A wrongful refusal of a court trying a cause without a jury to hold propositions of law, .will not cause reversal of a judgment which is clearly correct. North, etc., R. Co. v. Lake View, 105 Ill. 207.

It is not error to refuse a proposition of law already em*323bodied in another which is held. O’Bannon v. Vigus, 32 Ill. App. 473.

Mr. Justice Shepard

delivered the opinion oe the Court.

This was an action of replevin brought by appellee to recover certain plumbers’ tools and stock in trade, which had been levied upon by the appellants as the property of the firm of Aiken & Jorgens, valued at $250.

The circumstances under which appellee claimed the property were in substance as follows:

Said firm, in order to secure appellee for giving her note for their use for $276.89, dated July 31, 1895, and payable sixty days after date, made and delivered to appellee an absolute bill of sale of the property in question, situated in their shop. There was, within a week afterward, a foirnality gone through by the parties of delivering possession of the property by handing to appellee the key to the shop, which she at the same interview returned to them, and they kept on in possession and doing business, as before, until September 6th following.

On September 5th word was sent by one of the firm to the appellee that the other member of the firm was collecting money of the firm and not accounting for it, and that she had better take steps to protect herself.
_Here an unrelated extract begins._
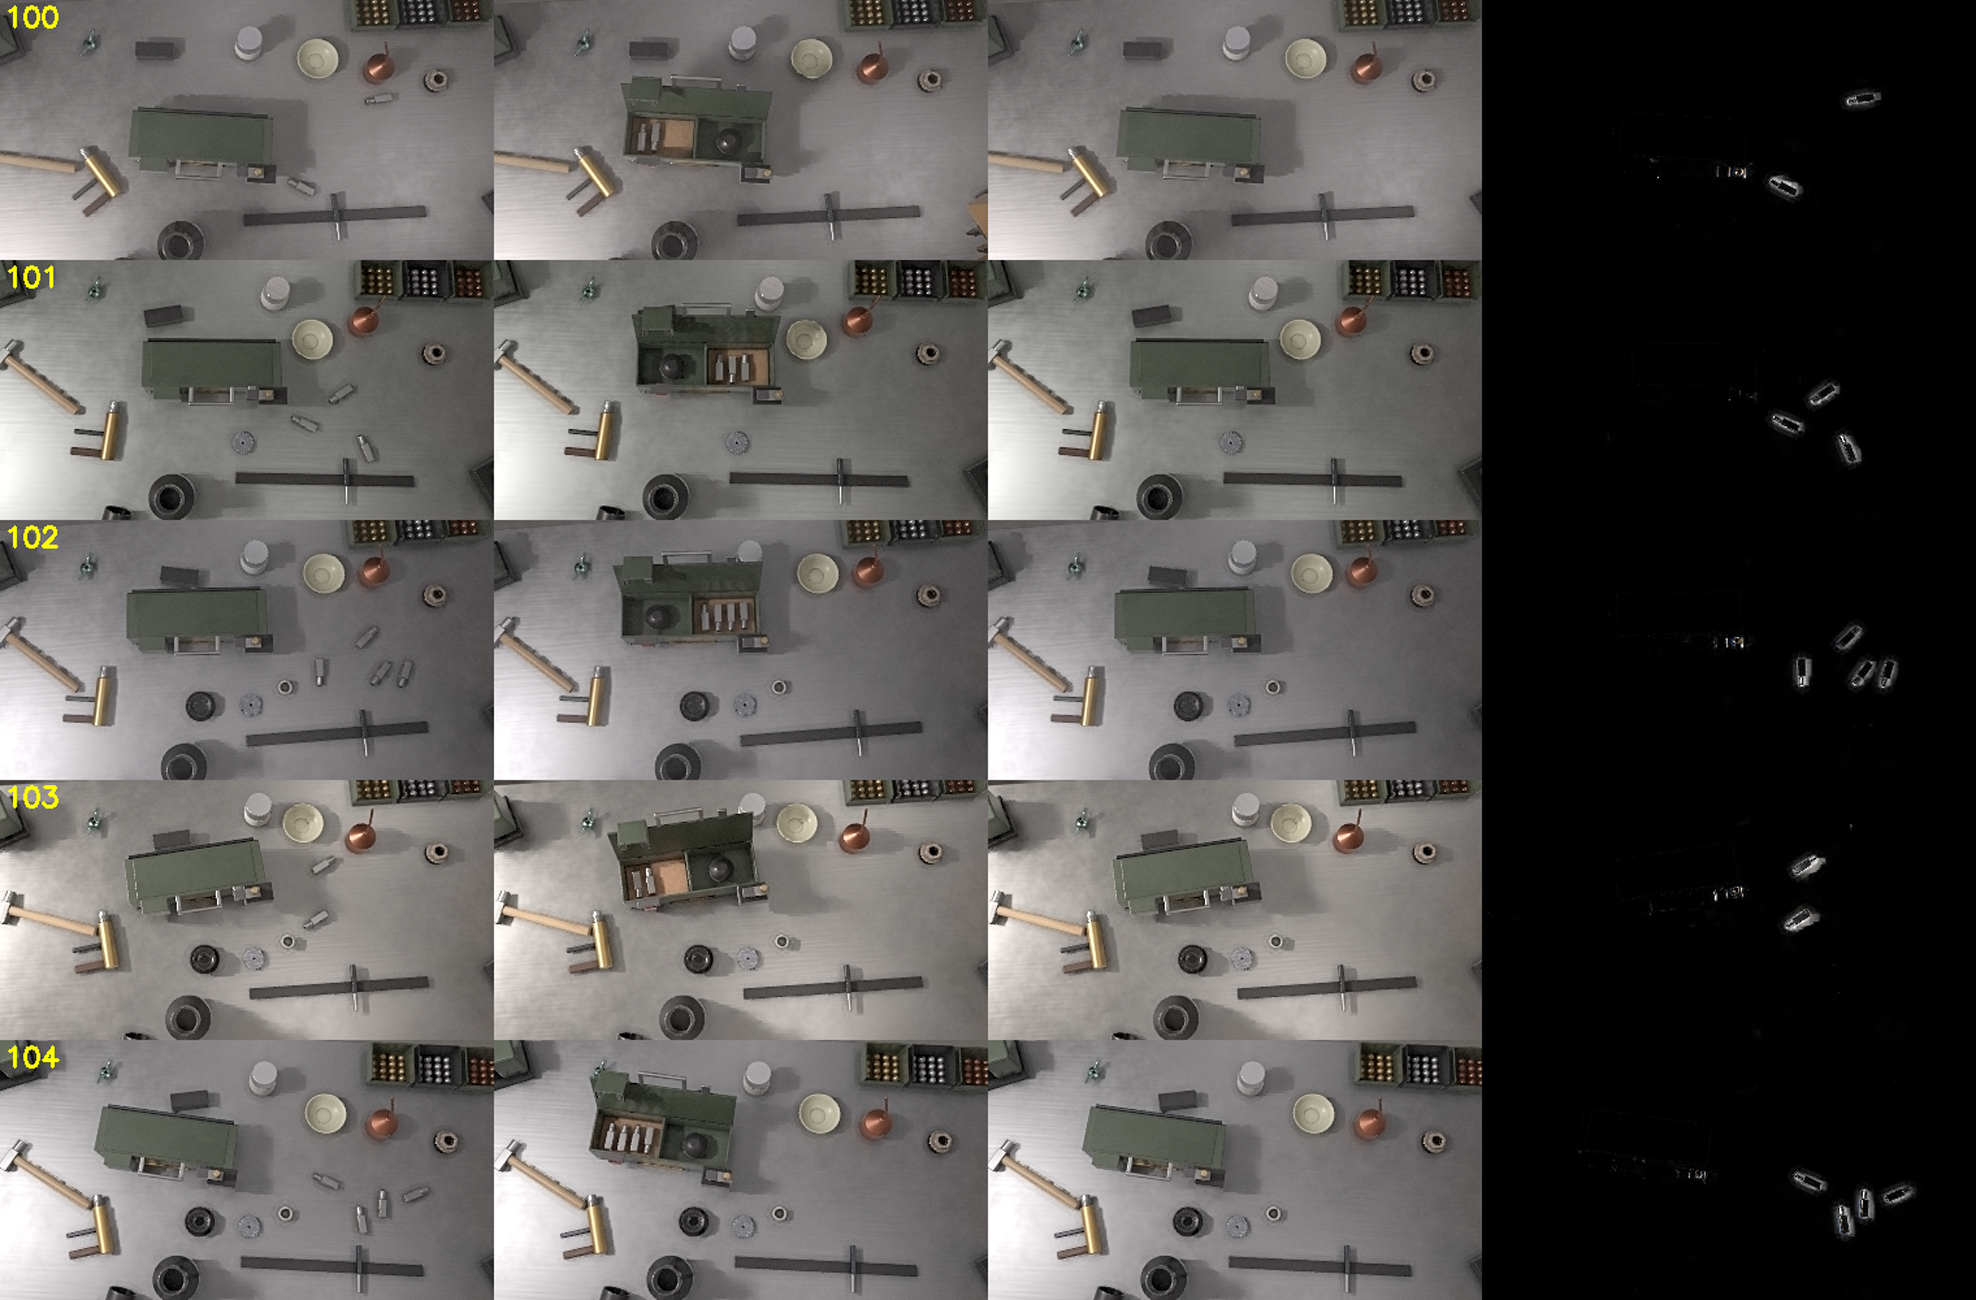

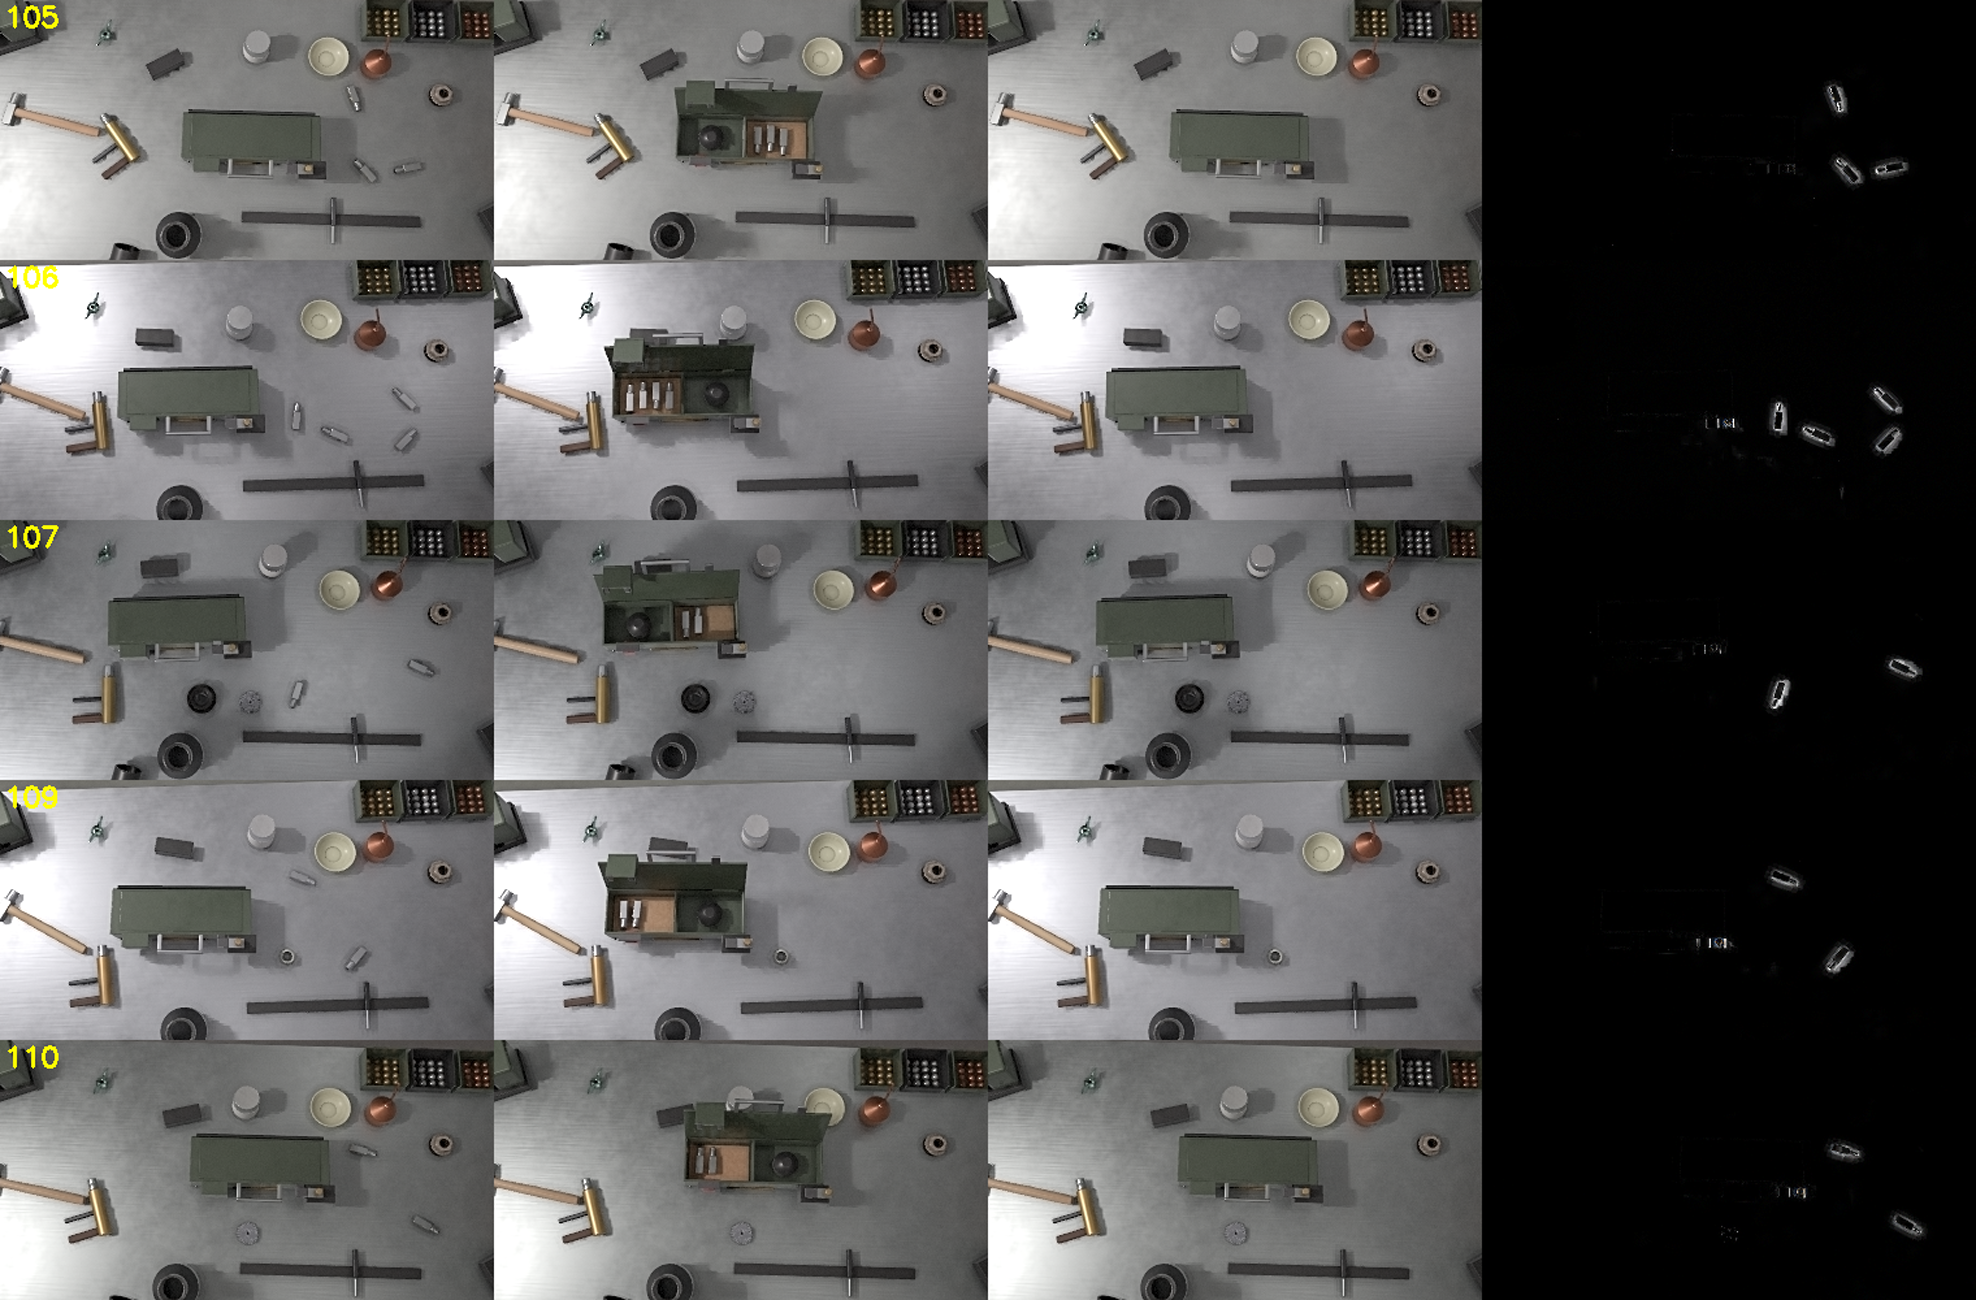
Accordingly, on September 6 th, she went to the shop and finding nobody there, she managed, with assistance, to obtain admittance a little after noon, and certainly before two o’clock in the afternoon, and took possession of the property in question by virtue of the bill of sale.

She then put a padlock upon the door, nailed up her own cards on the door, and placed a custodian in possession, who remained there continuously, except when relieved by the appellee for time to get his meals, during the day and night, and until the executions in question were levied and the property taken from appellee on the following morning.

The judgments upon which the executions were issued were recovered before a justice of the peace on the afternoon of September 6th, and the executions thereon were issued *324and delivered to a constable ten or fifteen minutes before three o’clock of that afternoon.

The cause was submitted to the court without a jury, and he found in favor of the appellee.

There was some conflict in the evidence concerning the fact of possession by the appellee prior to the delivery of the executions to the constable, but we must regard the finding of the trial court in that matter as final, and we may add justifiably so, in our opinion, upon a fair review of all the evidence.

The appellants submitted to the trial court twenty propositions of law, of which one-half were held and the other half refused.

Complaint is made that the holding of some of such propositions and the refusal of others manifested an inconsistency by the court in the view it took of the law of the case. That does not necessarily follow. The court was not bound to hold as law every proposition that the appellant chose to submit, and the holding of one of two propositions, both of which embodied the same principle of law, was all that the court was bound to do, or that the appellants had a right to ask. We have examined the propositions in respect of which fault is found, but find no error.

"Under the evidence the appellee had a clear right to take possession of the goods described in the replevin writ, either with or without the consent of her vendors, and having done so before the executions became a lien upon them, her right to maintain replevin for them was secure; and she having been obliged to pay the note, for indemnity or security against which the bill of sale was made to her, it would be palpably unjust that appellants should be permitted to keep the goods from her.

The judgment was right, and it is affirmed.